New gambling reforms revealed - what could proposed changes mean?
Culture Secretary Lucy Frazer says the government's plans will "force companies to step up their checks" to protect vulnerable customers.
The government has announced a raft of gambling reforms, including a new statutory levy on big firms, in a bid to crack down on online addiction.
Other measures announced by Culture Secretary Lucy Frazer include maximum stakes for online slot machines and checks to "better protect even those unable to afford small losses".
What do the plans include?
• Statutory gambling levy - ensuring operators help fund treatment services and research. As things are, the amount given is not mandated and some betting firms have paid as little as £1
• New stake limits for online slot games - it will be between £2 and £15 per spin but there will be a consultation on measures to protect 18 to 24-year-olds
• Player protection checks - to safeguard those most at risk of harm before unaffordable losses are incurred
• Further Gambling Commission powers - so the regulator can tackle black market operators through court orders and with internet service providers
• Bonus offer rules - to stop them harming vulnerable people. How free bets are constructed are to be looked at and targeted
• Loopholes closed for under 18s - to ensure they cannot gamble online or through cash fruit machines
• New industry ombudsman - to deal with disputes and rule on redress where people suffer losses due to operator failings to protect players
However, a ban on gambling advertising is not included in the measures - despite the Premier League already announcing a voluntary ban on it on football shirts.

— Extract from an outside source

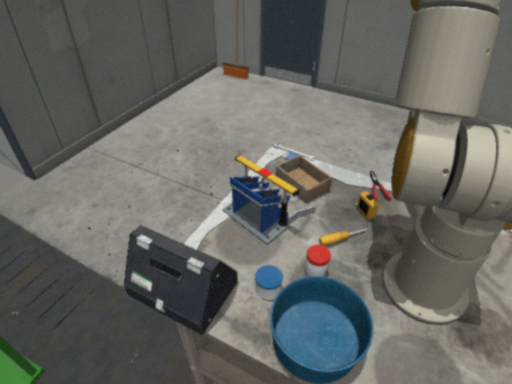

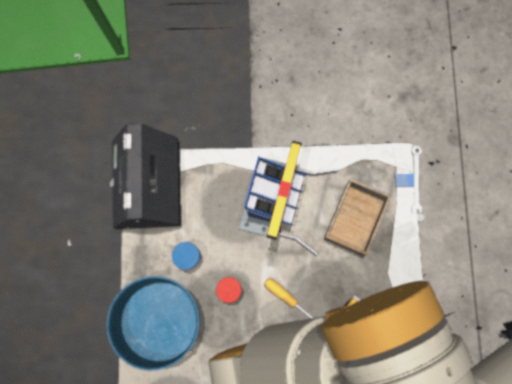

The reforms are formally set out in the government's gambling white paper published today following a series of delays.
UK bookmakers have already started to put estimates on the revenue hit they are likely to face.

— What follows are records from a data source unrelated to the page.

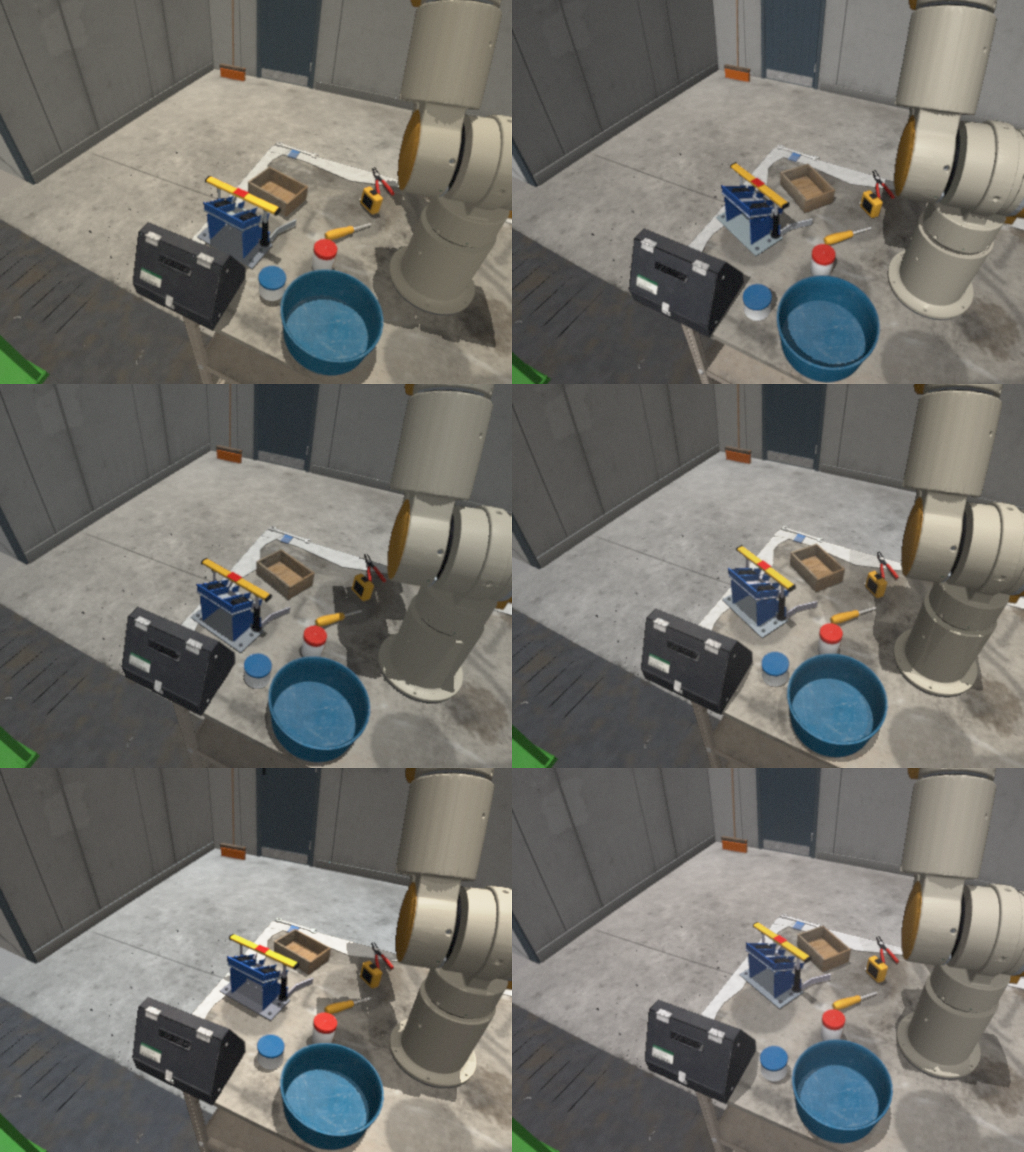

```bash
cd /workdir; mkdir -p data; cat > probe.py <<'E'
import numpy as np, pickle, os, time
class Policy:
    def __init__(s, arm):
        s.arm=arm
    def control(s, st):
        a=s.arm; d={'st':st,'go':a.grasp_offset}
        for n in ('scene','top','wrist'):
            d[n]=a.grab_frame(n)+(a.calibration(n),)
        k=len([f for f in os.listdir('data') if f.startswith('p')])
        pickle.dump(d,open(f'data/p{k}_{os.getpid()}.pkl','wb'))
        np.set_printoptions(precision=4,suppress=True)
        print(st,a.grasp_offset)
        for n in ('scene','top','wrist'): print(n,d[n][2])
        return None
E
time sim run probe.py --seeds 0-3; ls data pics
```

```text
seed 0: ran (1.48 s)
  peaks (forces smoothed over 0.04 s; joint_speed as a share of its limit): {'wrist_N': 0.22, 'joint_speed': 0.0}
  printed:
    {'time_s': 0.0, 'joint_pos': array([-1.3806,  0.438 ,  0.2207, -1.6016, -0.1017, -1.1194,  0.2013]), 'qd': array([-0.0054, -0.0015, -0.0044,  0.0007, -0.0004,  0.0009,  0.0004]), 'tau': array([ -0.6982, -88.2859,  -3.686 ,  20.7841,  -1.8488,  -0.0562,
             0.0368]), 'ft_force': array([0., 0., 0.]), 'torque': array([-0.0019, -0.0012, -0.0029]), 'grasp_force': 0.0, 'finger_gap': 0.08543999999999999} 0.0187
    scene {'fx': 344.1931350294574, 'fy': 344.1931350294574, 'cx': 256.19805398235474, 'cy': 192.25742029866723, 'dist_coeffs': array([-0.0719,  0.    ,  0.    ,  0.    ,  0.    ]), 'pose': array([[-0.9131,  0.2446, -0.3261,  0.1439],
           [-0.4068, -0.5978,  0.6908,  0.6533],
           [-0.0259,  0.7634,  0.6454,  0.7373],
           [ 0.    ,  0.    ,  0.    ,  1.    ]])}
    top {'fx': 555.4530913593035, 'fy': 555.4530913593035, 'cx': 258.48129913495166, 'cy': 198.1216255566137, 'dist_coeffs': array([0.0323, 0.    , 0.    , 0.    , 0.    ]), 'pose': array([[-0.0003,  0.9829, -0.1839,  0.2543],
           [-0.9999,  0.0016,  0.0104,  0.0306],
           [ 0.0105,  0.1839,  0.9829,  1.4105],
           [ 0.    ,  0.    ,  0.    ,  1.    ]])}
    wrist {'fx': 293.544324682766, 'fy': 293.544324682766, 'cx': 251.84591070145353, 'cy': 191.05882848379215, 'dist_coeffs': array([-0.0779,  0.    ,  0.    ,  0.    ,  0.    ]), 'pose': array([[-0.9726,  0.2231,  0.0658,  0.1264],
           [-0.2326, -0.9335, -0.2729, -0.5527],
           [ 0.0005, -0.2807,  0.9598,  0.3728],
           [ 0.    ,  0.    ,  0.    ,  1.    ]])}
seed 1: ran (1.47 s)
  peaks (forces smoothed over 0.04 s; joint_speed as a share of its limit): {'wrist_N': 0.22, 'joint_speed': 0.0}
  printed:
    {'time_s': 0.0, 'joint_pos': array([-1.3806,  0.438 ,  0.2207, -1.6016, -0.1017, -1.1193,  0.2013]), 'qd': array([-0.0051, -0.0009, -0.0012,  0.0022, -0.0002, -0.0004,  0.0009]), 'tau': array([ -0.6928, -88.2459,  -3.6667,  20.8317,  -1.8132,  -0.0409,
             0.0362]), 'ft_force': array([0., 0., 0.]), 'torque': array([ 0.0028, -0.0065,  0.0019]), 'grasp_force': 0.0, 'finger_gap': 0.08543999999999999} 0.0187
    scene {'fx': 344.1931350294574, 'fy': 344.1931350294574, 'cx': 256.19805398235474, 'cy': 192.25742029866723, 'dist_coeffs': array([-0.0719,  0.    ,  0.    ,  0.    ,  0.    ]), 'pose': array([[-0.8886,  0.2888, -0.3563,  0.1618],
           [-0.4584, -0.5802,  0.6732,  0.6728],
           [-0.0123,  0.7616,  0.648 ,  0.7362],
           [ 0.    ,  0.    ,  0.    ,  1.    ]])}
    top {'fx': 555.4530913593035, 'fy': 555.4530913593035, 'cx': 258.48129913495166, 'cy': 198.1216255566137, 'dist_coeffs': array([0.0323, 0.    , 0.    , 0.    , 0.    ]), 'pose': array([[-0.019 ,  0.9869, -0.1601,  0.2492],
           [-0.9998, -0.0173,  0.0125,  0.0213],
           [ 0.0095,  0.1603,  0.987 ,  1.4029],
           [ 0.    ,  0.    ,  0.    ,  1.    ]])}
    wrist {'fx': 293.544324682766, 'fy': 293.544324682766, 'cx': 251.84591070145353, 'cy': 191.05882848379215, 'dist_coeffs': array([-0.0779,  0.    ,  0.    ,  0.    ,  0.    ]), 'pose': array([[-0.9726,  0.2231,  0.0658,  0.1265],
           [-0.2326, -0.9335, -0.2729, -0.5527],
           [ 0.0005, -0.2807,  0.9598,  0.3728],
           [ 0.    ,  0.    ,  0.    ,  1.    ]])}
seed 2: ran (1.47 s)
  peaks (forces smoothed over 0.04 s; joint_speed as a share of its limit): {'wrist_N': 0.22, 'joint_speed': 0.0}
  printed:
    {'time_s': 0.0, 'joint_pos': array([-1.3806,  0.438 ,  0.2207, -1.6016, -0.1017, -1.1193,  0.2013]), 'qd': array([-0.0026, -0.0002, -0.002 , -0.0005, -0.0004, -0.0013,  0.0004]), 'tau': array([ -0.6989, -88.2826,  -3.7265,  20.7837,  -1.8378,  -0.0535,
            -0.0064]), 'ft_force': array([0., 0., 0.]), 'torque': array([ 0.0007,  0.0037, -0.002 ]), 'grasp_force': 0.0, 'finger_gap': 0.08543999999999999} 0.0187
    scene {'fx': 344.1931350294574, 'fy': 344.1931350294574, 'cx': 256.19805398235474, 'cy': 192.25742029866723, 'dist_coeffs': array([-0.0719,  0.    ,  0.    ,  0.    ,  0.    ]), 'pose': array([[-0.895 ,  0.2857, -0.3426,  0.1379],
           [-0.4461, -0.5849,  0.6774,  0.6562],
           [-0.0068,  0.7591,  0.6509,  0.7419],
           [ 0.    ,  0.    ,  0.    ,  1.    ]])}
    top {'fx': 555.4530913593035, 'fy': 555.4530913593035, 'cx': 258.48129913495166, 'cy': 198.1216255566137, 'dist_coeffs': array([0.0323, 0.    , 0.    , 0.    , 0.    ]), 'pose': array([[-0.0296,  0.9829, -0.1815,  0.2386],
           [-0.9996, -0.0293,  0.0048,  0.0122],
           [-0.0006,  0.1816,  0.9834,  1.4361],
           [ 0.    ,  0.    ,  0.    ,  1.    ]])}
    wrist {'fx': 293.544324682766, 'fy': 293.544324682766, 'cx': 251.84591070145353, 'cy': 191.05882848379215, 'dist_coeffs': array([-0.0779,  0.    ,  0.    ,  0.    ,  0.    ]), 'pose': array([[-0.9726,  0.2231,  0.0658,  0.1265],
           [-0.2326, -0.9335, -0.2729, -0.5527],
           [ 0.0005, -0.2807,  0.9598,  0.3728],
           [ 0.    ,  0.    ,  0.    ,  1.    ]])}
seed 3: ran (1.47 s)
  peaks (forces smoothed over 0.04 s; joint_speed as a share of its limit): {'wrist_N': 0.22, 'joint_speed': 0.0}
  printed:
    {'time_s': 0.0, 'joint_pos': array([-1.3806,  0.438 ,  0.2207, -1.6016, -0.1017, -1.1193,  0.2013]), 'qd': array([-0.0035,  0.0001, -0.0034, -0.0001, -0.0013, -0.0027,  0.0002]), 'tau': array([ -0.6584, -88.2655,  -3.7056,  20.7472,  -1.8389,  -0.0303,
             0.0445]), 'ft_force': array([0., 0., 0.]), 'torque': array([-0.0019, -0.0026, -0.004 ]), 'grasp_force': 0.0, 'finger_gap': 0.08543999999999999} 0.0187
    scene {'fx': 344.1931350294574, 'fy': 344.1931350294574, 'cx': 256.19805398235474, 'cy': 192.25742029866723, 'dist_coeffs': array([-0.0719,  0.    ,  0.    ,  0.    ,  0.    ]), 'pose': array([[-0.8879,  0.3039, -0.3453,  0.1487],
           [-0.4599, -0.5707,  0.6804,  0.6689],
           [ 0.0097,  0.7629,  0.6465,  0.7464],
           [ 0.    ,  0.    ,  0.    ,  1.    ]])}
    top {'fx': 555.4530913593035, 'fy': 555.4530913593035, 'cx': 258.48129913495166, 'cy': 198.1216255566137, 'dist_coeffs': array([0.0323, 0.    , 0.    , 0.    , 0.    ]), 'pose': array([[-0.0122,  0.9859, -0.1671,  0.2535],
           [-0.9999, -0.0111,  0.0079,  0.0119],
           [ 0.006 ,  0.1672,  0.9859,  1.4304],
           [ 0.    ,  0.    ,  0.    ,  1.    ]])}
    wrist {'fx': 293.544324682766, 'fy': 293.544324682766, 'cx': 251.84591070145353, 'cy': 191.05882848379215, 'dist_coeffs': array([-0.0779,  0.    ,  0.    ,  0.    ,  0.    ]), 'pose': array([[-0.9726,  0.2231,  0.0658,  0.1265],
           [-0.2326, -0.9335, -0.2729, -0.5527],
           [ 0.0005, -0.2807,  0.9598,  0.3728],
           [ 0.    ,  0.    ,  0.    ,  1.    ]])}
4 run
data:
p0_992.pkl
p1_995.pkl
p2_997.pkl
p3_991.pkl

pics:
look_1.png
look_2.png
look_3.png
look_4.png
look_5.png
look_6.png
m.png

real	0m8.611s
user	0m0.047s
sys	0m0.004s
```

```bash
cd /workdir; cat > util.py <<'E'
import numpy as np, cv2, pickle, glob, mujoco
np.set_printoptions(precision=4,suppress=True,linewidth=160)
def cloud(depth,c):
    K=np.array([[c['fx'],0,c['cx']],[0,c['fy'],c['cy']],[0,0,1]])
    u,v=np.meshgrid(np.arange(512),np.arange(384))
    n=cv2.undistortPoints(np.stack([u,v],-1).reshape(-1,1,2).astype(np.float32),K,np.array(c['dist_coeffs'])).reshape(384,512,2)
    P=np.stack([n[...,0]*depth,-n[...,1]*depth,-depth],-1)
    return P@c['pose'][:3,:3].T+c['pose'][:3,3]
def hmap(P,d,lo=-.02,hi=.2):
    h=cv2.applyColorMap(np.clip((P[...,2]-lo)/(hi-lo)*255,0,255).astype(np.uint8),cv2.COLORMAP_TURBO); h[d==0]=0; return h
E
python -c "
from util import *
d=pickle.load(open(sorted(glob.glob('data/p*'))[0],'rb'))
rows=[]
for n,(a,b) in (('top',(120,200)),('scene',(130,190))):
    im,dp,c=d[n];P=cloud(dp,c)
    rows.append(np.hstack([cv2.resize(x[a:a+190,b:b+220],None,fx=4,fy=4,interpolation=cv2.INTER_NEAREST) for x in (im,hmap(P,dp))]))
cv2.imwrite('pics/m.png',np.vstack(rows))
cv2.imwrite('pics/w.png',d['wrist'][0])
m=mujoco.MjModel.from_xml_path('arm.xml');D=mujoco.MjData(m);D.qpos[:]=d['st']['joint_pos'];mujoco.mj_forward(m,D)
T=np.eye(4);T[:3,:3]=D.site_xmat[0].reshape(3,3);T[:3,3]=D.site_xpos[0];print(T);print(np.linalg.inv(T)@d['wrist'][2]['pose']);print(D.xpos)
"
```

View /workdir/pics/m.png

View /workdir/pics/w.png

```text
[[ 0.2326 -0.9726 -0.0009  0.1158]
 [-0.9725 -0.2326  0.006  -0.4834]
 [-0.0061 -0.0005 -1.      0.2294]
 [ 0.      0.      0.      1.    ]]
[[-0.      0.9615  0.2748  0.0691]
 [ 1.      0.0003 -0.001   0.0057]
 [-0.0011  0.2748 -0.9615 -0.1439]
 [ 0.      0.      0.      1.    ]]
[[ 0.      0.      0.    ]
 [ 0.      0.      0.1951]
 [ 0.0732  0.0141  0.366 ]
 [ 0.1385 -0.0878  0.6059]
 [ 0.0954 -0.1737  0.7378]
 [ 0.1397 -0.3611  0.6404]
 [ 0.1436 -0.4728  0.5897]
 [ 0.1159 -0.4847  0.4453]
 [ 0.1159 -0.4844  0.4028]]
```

Flutter Entertainment, which includes the Paddy Power and Betfair brands and has welcomed the planned shake-up, said its current view was a gross impact of between £50m-£100m per year.
Outlining the government's plans in the Commons, Ms Frazer said the white paper will "force companies to step up their checks" to protect vulnerable customers.
She told MPs: "When gambling becomes addiction, it can wreck lives. Shattered families, lost jobs, foreclosed homes, jail time, suicide.
"Gambling problems in adults have always been measured in terms of money lost, but you cannot put a cost on the loss of dignity, the loss of identity, and, in some cases, the loss of life that it can cause."
Ms Frazer said the white paper would cover six areas of reform, including affordability checks "when losses are likely to be unaffordable or harmful for punters".
She also touched on advertising, which she said saw punters "drawn back into the orbit of online companies with the offer of a free bet or some free spins".
"So, to help stop problem gamblers being bombarded, the Gambling Commission has beefed up its rules on online VIP schemes, already resulting in a 90% reduction in these schemes, and it will now consult on making sure bonus offers are not being deployed in ways which only exacerbate harm," she said.
Responding for Labour in the Commons, shadow minister Alex Davies-Jones branded the white paper "very light in substance" while also criticising the delay to its publication.
She said Labour "welcomes many of the measures in the announcement" and said it was a "move in the right direction".
However, she criticised the fact that the Premier League had voluntarily decided to ban gambling sponsorship only on the front of football shirts and argued that the measure was "weak" because it won't come into effect for three years.
She also called for clarity on the proposed levy on gambling firms and the beefing up of the gambling regulator, adding that it was "vital that affordability checks are set independently from the industry" to ensure the safety of customers.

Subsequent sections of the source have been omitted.